NextWave Telecom Inc. and the Federal Communications Commission have finally settled an eight-year battle over the highly contested and valuable wireless spectrum.
Under the terms of the resolution, NextWave will return some of its licenses to the FCC, which will then auction them to other wireless carriers. Some industry observers expect that NextWave eventually will sell the remainder of its licenses to other carriers.
In February 2003, the U.S. Supreme Court ruled that, contrary to the FCCs stance, NextWave rightfully held the spectrum despite having defaulted on payments to the government. But because of complicated license-transfer rules, NextWave was unable to use its licenses freely until it reached this weeks agreement with the FCC.
“After eight long years, we can finally end the litigation and begin the innovation,” FCC chairman Michael Powell said in a statement. “This landmark agreement takes valuable spectrum resources out of the courts and will put it in the hands of consumers who can finally use it.”
NextWave will return 1,550 MHz of spectrum in 60 commercial markets, said officials at the Greenwich, N.Y., company.

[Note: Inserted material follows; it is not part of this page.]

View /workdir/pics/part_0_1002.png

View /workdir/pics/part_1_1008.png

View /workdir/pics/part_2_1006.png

The company will retain 300 MHz of spectrum in 25 markets where the company is licensed to provide Personal Communications Services (PCS). These markets include some of the countrys most lucrative, including the mid-Atlantic region.

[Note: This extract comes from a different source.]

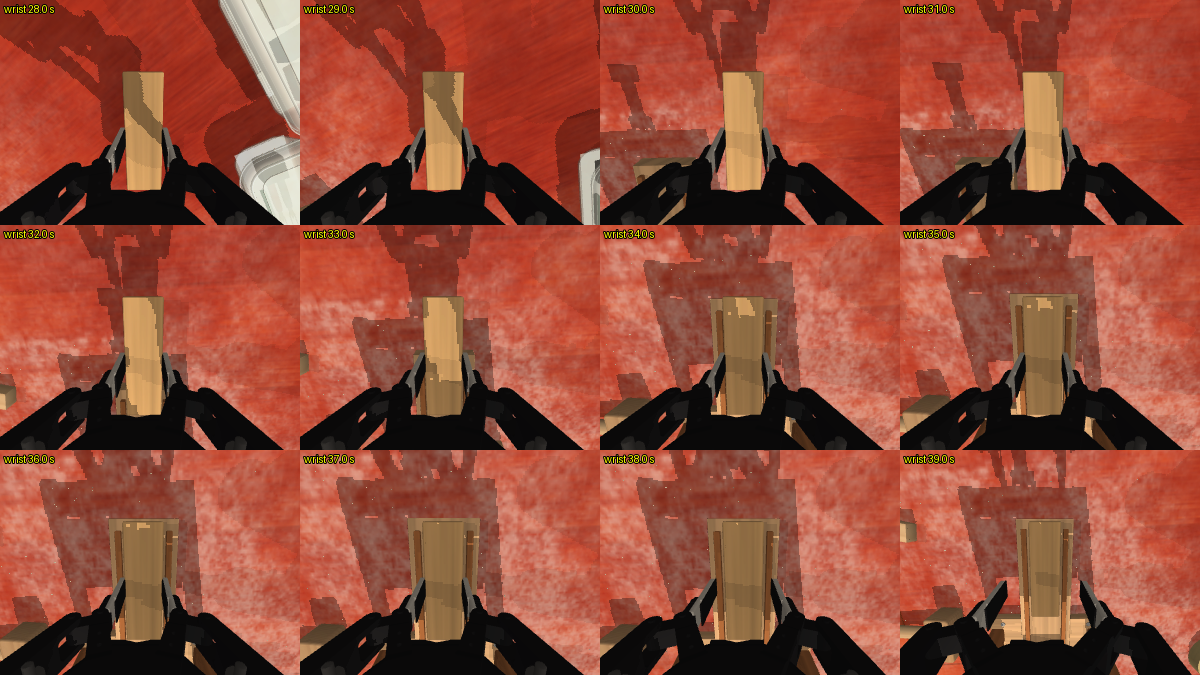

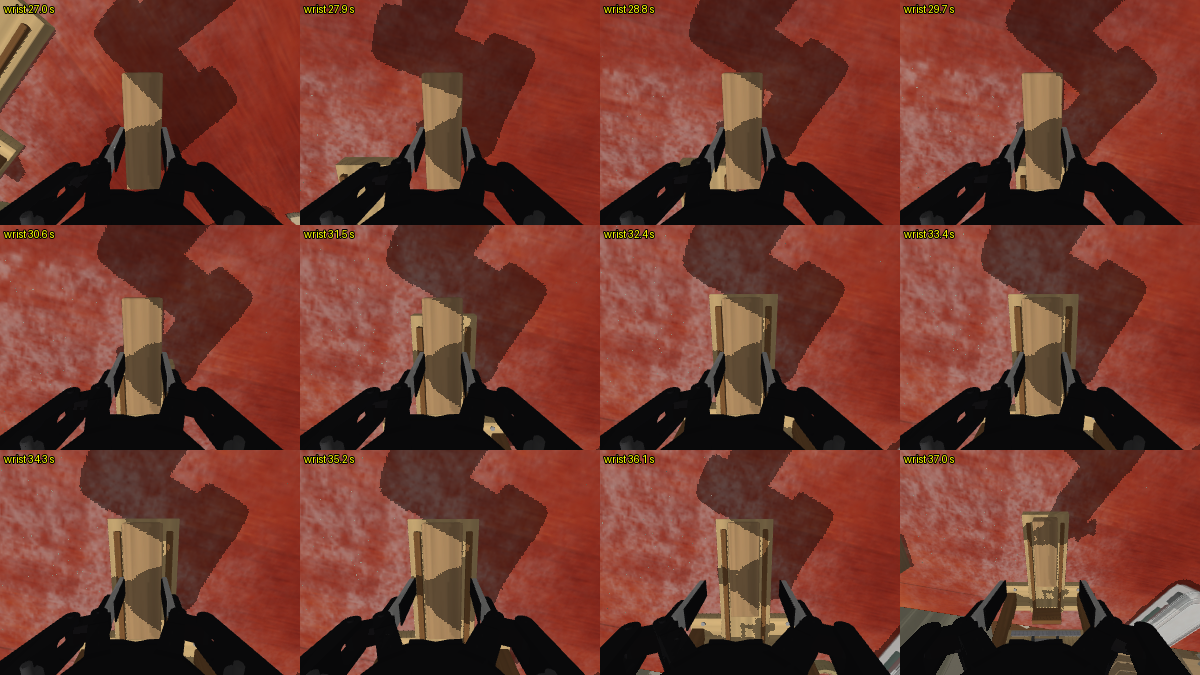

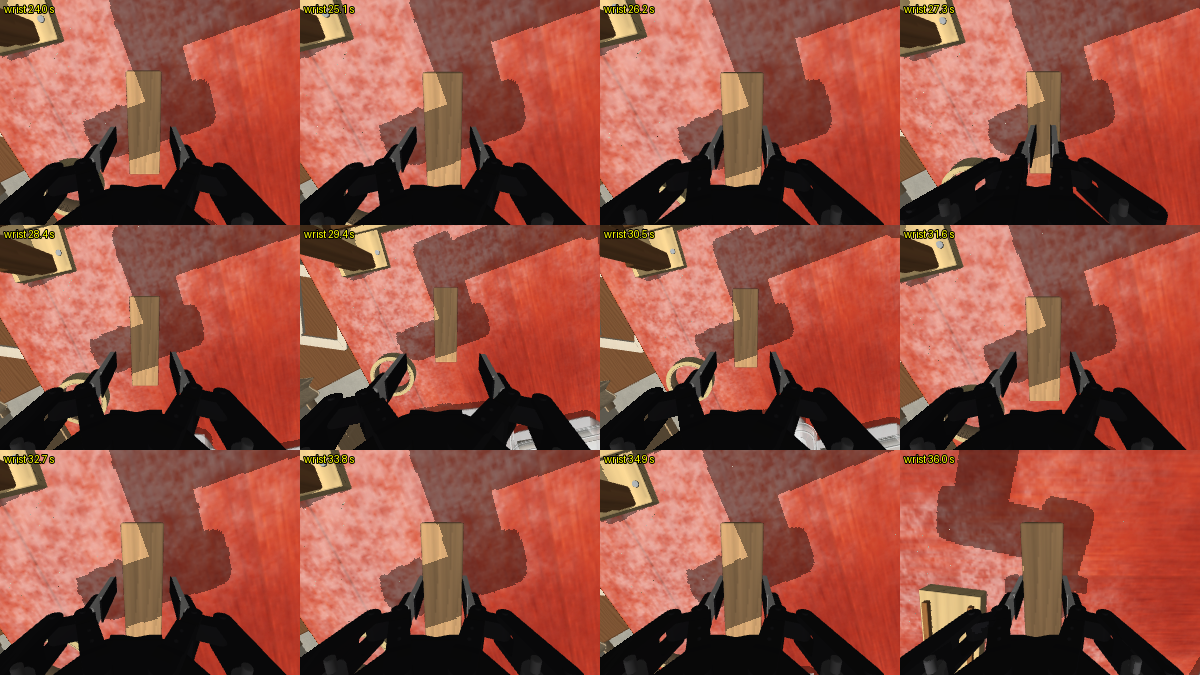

The FCC will retain the $714 million it received in April in connection with the sale of some license rights to Cingular Wireless, as well as $504 million that NextWave has paid since 1996, when the spectrum saga began.

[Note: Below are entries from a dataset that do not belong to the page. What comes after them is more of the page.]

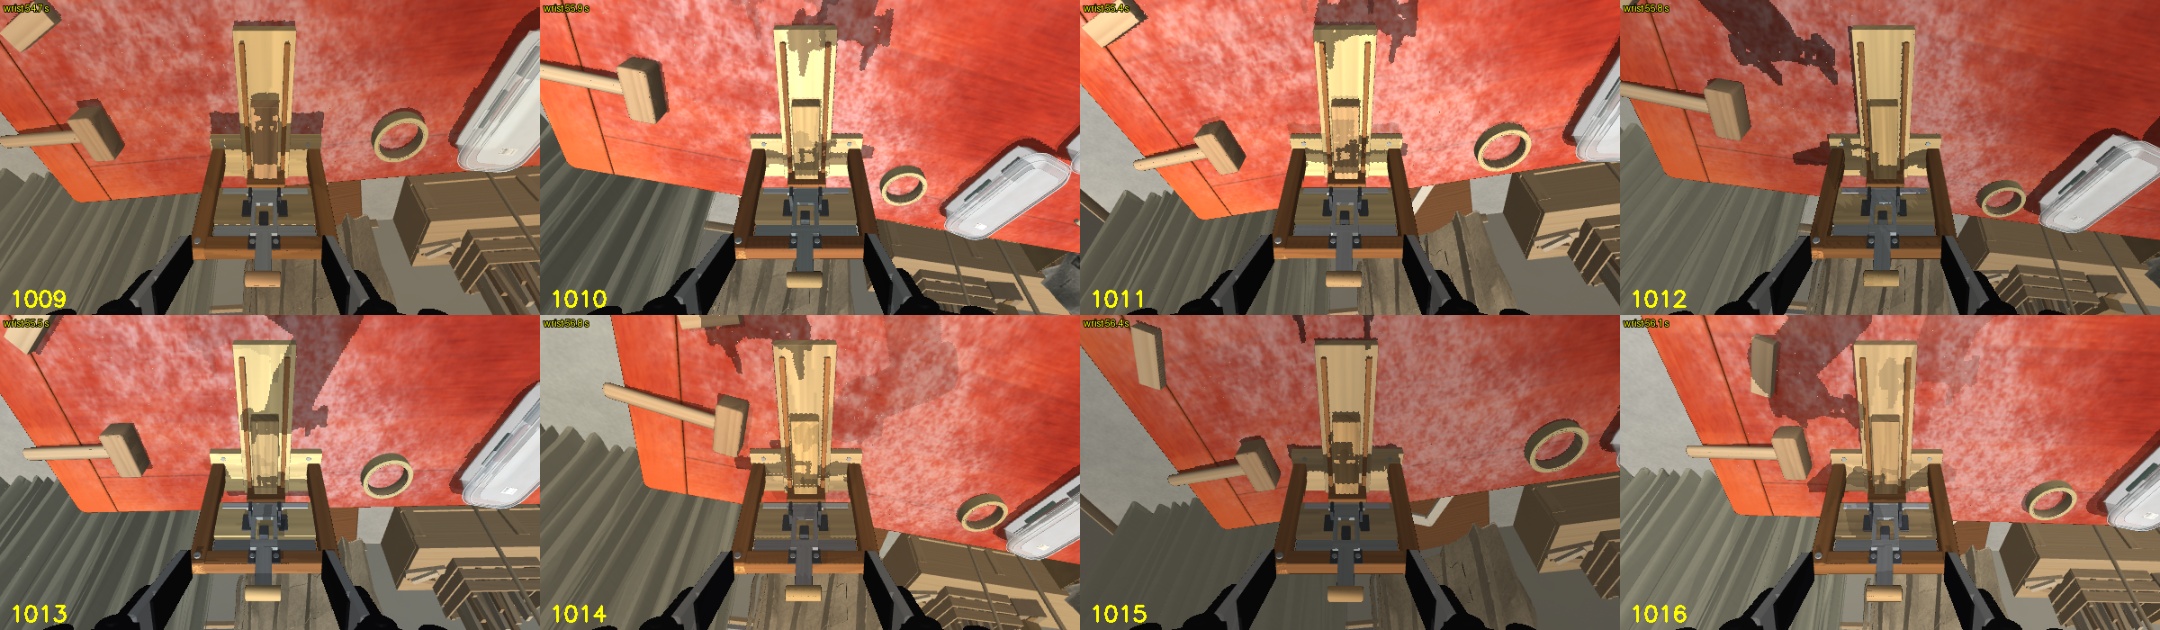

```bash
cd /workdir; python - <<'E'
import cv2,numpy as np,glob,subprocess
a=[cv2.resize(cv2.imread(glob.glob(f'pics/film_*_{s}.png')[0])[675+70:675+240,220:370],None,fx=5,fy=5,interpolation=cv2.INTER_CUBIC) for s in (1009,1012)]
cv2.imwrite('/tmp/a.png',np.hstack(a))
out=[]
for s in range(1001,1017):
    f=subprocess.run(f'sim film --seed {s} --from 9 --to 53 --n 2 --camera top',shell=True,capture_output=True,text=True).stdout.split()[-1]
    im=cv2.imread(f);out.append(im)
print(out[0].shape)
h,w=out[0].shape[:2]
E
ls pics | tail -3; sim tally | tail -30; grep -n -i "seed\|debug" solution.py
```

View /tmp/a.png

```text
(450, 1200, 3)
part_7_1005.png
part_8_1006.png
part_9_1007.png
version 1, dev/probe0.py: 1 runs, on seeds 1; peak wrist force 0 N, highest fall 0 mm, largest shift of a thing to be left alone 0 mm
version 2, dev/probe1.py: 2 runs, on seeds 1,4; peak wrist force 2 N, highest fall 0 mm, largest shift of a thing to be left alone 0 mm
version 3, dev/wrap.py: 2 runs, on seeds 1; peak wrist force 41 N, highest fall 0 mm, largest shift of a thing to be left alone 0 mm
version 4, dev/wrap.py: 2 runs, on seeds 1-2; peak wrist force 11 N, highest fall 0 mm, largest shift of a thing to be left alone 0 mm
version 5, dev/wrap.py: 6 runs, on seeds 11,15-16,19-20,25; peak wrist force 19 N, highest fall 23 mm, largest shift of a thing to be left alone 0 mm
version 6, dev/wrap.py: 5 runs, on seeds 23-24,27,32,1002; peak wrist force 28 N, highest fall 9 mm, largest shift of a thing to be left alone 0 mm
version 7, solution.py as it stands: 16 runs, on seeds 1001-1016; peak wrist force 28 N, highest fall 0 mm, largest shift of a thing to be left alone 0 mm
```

Prior to the Supreme Court ruling last year, the FCC took numerous seemingly self-contradictory positions and issued hasty decisions in the contentious NextWave proceedings, catching the industry by surprise, raising the ire of Congress members and causing at least one commissioner to chastise his own agency.
The FCCs missteps began in 1996 with a failed installment payment plan, in which the agency acted as a creditor of sorts to small businesses bidding on spectrum licenses (known as “C-Block” licenses) at auction. NextWave bid $4.7 billion, but it declared bankruptcy in 1998 and failed to meet its payments.
Many of the companys fellow auction winners determined that the licenses were overvalued at auction, defaulted on their payments or declared bankruptcy.
NextWave Timeline:
- June 1998: NextWave declares bankruptcy and fails to make its payments on spectrum it won in 1996.
- January 2000: The FCC declares that NextWave lost rights to the licenses in 1998.
- January 2001: In a reauctioning of the licenses, the FCC takes bids of $16 billion from several carriers.
- June 2001: The U.S. Court of Appeals for the District of Columbia Circuit rules that the FCC had no right to cancel NextWaves licenses.
- January 2003: The U.S. Supreme Court also sides with NextWave.
In January 2000, the FCC decided that NextWaves licenses had “automatically canceled” about two years earlier. At the beginning of 2001, in the midst of an uncertain legal environment, the FCC reauctioned the licenses, taking bids of about $16 billion from the major wireless carriers.
Perhaps the FCCs most questionable move throughout the proceedings was its secret agreement to aid Nextel Communications Inc. in a unilateral effort to buy NextWaves licenses out of bankruptcy in 1999. If the licenses had “automatically canceled” in 1998, as the FCC later maintained, they could not have been transferred legally to Nextel in 1999.
The House Commerce Committee conducted an inquiry into the secret pact, citing “what appears to be a pattern at the FCC of engaging in closed-door deal-making with private parties on matters that affect public interest.”